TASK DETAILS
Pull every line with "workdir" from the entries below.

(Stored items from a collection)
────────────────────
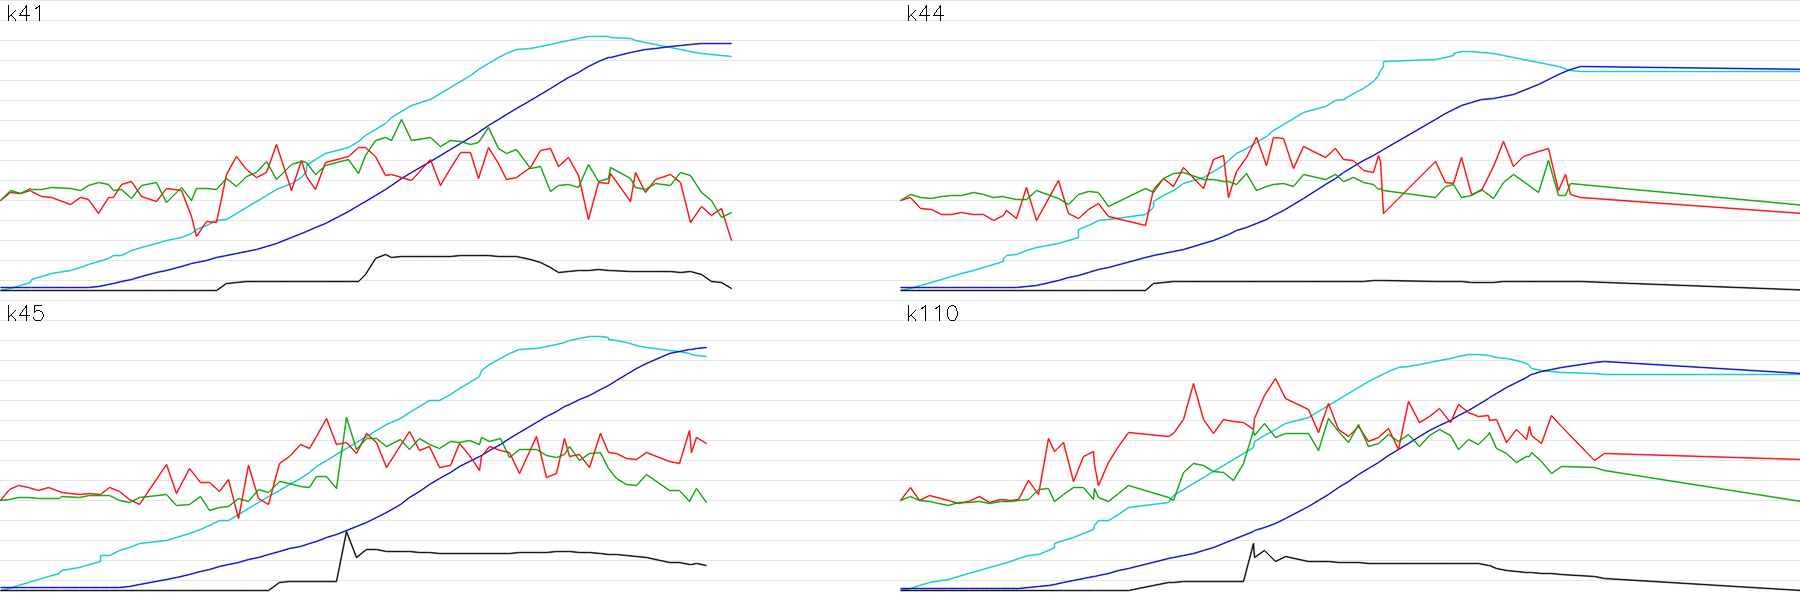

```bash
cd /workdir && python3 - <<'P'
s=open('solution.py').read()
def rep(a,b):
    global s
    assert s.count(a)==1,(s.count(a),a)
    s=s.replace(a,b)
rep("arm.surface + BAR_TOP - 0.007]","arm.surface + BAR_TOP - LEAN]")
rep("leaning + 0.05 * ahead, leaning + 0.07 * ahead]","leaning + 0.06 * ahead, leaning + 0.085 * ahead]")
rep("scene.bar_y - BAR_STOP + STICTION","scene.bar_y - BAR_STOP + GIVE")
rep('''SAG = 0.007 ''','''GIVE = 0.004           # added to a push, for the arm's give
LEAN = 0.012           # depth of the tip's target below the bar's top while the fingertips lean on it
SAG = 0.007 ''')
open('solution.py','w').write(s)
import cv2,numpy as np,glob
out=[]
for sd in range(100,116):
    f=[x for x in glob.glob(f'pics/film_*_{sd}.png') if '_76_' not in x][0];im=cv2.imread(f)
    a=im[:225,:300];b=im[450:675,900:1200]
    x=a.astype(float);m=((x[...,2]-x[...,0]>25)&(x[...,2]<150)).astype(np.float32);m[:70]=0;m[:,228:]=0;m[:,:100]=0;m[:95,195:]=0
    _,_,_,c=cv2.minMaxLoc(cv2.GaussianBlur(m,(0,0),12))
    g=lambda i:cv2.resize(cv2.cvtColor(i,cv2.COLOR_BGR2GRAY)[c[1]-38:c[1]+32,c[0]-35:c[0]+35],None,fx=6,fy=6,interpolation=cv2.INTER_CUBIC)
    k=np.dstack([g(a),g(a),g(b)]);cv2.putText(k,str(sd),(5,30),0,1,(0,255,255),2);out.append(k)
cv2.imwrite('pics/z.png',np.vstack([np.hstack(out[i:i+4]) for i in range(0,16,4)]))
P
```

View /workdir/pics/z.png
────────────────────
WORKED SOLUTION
cd /workdir && python3 - <<'P'
View /workdir/pics/z.png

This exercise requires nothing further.